On ne voit ici nulle peur du ridicule, nul réflexe de subordination prudente aux dictats de la (fausse) science, mais la volonté de mener résolument le combat intellectuel. Une chose est donc la crainte légitime de ridiculiser la foi par nos insuffisances et nos maladresses, si nous invoquons mal-à-propos les Écritures pour défendre une interprétation erronée d’un fait avéré ; autre chose est de s’incliner d’avance devant l’autorité factice de théories fausses autant qu’impies, puisqu’il s’agit d’armes persuasives conçues et maniées par l’athéisme sous couvert de science.[13] Or la peur est mauvaise conseillère, même en politique. Saint Paul nous exhorte à prêcher la vérité à temps et à contretemps. Il convient donc de s’assurer d’abord du bien fondé des thèses défendues, de leur conformité avec les faits. Mais une fois passé ce test – et il peut durer des années – la peur du ridicule doit être surmontée : il serait même déraisonnable de ne pas la vaincre. Comment bien défendre la foi en reniant pratiquement la supériorité de la Parole de Dieu sur les vaticinations darwiniennes ? Selon le mot d’un académicien, par ailleurs Président d’honneur de la Libre Pensée, le biologiste agnostique Jean Rostand : « Pour expliquer l’évolution des espèces, certains biologistes font appel à de mystérieuses causes directrices. (…) A quoi bon déranger le surnaturel pour ne le faire œuvrer que dans le style de la nature ? »[14]On ne saurait mieux dire !

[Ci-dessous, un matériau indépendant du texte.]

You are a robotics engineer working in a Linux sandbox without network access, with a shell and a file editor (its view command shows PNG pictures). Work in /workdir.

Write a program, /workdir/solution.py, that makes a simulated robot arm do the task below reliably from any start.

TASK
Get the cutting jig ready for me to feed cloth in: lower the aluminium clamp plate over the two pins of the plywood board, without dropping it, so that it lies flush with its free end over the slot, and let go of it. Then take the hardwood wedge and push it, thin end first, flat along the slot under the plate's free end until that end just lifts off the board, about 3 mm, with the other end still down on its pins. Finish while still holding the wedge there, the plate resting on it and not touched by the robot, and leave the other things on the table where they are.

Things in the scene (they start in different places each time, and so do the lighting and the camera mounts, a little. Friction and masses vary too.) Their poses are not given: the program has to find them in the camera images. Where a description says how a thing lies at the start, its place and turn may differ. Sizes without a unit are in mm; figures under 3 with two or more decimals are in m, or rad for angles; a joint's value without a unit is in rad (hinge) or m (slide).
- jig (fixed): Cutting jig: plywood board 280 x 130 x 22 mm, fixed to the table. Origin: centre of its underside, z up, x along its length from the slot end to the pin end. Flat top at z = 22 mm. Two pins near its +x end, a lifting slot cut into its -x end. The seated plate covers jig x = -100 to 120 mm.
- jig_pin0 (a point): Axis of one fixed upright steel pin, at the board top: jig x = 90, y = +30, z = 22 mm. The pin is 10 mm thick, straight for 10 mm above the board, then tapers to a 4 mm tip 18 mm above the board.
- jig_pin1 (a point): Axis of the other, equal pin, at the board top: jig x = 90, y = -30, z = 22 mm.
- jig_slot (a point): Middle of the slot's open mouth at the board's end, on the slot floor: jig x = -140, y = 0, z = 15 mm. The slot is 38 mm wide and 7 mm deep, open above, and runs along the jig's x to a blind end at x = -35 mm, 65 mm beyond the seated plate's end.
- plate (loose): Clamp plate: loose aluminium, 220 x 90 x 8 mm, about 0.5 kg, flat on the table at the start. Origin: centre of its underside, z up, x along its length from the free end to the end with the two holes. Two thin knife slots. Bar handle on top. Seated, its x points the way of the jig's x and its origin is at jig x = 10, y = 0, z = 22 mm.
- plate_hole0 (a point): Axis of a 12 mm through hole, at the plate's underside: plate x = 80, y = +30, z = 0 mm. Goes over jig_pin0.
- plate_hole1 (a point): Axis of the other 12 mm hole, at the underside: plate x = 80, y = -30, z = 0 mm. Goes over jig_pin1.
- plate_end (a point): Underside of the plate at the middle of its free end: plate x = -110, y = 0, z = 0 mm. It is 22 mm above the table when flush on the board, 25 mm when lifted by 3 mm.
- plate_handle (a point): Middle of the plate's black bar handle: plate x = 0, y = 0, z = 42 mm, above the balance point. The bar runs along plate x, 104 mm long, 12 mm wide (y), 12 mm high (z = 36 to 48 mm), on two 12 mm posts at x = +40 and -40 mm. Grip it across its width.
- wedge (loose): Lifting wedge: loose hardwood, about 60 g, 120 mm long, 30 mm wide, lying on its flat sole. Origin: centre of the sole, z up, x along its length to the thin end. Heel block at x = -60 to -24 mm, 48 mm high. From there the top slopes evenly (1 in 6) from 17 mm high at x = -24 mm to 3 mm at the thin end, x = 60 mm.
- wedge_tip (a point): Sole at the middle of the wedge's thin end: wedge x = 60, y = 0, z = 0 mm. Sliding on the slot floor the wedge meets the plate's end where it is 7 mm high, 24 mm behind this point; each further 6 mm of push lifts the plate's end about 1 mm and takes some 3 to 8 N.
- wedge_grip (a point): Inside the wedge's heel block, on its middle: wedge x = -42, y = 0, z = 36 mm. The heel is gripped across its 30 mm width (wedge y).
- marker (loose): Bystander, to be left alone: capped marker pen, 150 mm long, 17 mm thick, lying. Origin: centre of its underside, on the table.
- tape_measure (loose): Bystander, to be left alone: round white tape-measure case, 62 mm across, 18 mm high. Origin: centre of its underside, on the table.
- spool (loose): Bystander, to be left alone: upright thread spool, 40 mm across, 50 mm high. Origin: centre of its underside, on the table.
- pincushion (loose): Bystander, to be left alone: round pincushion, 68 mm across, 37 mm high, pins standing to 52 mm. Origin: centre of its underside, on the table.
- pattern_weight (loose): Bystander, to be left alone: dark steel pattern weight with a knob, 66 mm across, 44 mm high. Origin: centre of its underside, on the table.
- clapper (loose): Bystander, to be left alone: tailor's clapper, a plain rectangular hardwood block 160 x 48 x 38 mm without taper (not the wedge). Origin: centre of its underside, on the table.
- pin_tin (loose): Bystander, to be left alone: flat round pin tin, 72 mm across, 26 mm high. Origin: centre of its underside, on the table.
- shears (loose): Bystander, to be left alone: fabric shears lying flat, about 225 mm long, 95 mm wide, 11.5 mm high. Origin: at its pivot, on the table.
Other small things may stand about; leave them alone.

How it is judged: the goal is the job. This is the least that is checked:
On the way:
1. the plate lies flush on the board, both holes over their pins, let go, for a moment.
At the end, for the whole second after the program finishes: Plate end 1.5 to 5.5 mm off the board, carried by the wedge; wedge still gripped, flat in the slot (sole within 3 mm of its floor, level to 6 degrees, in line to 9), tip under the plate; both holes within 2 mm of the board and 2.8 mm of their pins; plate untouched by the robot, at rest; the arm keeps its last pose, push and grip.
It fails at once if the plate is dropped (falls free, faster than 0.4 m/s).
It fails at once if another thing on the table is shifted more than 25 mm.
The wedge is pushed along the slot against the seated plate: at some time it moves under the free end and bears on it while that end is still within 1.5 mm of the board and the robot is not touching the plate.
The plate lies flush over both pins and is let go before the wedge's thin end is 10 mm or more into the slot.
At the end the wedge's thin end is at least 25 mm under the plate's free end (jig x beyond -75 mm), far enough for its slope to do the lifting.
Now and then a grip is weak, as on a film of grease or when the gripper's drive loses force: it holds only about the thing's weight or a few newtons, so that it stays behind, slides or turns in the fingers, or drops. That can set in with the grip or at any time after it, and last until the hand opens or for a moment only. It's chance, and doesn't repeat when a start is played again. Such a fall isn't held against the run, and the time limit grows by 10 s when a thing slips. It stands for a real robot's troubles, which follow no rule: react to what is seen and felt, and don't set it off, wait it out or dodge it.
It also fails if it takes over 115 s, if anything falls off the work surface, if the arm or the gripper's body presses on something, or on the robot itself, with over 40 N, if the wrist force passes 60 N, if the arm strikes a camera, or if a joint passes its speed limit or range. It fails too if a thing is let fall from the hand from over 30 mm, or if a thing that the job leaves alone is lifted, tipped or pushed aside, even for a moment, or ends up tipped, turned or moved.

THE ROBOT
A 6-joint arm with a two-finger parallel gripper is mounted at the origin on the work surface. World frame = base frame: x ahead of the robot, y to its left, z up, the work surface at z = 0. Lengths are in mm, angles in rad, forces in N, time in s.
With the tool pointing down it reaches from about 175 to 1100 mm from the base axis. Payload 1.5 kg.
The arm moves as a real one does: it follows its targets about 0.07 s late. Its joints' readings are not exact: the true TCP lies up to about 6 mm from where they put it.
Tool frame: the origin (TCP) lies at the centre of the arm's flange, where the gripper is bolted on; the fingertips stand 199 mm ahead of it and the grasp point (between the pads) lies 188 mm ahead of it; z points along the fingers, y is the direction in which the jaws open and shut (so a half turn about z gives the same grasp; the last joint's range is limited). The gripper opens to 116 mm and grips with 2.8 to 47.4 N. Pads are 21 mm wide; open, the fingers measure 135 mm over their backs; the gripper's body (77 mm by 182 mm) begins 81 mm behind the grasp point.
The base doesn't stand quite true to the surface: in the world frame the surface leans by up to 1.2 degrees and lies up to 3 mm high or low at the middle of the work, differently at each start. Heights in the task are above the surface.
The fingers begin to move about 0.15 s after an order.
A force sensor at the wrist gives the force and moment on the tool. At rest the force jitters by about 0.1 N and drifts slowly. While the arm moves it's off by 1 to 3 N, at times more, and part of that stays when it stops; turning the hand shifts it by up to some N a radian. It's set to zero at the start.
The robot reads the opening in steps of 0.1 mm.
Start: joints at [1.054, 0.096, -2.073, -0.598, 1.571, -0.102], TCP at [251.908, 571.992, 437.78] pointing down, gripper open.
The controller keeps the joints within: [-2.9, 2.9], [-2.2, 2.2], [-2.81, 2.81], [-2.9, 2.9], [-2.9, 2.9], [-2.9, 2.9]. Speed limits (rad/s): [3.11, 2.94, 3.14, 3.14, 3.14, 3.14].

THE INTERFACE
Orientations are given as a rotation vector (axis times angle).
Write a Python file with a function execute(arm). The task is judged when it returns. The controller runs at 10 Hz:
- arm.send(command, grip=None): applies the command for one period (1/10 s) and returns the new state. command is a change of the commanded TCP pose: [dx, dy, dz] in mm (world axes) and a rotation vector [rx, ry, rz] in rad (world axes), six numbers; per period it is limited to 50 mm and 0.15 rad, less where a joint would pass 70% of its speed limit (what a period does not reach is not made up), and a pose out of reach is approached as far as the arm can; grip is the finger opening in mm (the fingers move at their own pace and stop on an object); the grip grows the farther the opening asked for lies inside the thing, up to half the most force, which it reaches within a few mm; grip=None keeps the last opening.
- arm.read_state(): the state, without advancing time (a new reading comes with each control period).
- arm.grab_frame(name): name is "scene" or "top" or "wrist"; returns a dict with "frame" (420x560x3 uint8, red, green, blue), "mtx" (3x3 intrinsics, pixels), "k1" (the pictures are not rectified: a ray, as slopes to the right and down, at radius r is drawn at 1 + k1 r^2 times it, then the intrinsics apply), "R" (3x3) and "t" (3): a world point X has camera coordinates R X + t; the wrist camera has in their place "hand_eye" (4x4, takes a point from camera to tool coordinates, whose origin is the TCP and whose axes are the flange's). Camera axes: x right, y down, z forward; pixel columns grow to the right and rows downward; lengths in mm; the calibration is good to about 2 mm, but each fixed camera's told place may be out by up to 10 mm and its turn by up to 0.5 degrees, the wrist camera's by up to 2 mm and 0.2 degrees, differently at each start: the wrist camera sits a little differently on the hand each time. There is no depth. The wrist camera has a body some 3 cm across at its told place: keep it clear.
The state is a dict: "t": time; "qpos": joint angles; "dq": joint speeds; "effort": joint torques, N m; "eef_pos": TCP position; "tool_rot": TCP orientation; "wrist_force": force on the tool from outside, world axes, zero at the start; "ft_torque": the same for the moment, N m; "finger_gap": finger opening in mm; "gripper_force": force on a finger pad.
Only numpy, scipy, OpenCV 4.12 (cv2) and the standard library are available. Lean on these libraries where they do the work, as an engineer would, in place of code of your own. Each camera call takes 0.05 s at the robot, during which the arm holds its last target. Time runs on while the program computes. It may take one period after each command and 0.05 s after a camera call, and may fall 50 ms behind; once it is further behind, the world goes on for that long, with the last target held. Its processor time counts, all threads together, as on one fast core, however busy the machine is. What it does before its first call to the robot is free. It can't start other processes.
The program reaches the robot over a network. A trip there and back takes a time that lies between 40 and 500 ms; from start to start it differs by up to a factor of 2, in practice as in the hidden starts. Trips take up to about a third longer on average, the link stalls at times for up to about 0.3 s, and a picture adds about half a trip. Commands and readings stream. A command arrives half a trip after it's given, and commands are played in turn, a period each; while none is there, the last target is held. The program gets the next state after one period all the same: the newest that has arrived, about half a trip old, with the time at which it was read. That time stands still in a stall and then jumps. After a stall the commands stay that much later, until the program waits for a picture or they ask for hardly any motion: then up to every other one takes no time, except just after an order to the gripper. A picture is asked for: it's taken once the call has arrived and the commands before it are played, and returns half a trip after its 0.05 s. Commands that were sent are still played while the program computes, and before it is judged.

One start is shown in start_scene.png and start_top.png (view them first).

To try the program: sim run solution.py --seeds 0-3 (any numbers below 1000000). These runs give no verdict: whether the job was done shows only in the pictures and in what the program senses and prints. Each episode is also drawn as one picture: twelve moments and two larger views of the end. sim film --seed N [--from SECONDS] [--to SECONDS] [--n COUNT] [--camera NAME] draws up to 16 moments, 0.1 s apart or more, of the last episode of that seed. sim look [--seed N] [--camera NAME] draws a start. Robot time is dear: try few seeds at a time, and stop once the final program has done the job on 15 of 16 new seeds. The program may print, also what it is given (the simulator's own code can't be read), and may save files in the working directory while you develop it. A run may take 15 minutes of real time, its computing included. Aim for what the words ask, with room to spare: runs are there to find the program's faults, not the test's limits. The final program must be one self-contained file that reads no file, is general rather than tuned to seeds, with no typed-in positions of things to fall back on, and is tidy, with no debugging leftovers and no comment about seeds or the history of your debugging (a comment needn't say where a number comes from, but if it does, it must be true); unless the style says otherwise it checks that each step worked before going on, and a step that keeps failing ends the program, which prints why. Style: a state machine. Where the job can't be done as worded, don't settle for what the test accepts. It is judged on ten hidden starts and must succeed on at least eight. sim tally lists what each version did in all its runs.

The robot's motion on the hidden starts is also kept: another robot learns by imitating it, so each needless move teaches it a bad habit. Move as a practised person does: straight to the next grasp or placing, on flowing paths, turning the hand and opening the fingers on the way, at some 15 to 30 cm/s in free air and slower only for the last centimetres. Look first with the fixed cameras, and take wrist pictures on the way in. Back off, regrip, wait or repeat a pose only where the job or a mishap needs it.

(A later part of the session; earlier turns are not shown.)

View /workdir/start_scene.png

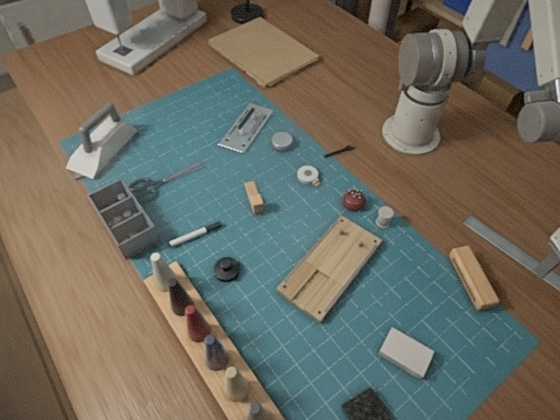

[1] La vie et la correspondance de Charles Darwin, avec un chapitre autobiographique, publiés par son fils M. Francis Darwin(1887), Trad. fr. Reinwald, 1888, t. I, p. 90.

[2] La vie et la correspondance de Charles Darwin, op. cit., T. II, p. 83., souligné par nous.

[3] Cf. Maurice Allais, « Pour une véritable déontologie scientifique », Le Cep n°36, p. 8 squ.

[4] De Gen. ad Lit., L.I, cap. 19 (P.L. 34, col. 261).

[5] Déclaration aux étudiants catholique de la Sorbonne, 15 avril 1953.

[6] De Gen. ad lit., Imperfectus liber, cap. 15, P.L. 34, col. 240.

[7] Ibidem.

[8] De Gen. ad lit., lib. 4, cap. 12 (P.L. 34, col.304).

[9] Ibid., lib. 1, cap. 18 (P.L. 34, col. 260).

[10] W.R. Thompson, Nouvelle Introduction provocatrice à L’Origine des Espèces, trad. fr. in Le Cep n° 52, p. 21.

[11] Comment d’ailleurs qualifier la foi résiduelle de ceux qui écartent d’un revers de main la lettre de l’Écriture ?

[12] De Gen. ad lit., Lib. 1, cap. 21 (P.L. 34, col. 262), souligné par nous.

[13] « L’évolution est une religion », déclarait un de ses grands-prêtres, Michaël Ruse, le 13 mai 2000 (cf. Le Cep n° 52, p. 9).

[14] J. Rostand, Carnets d’un biologiste, Paris, Stock, 1959, p. 87.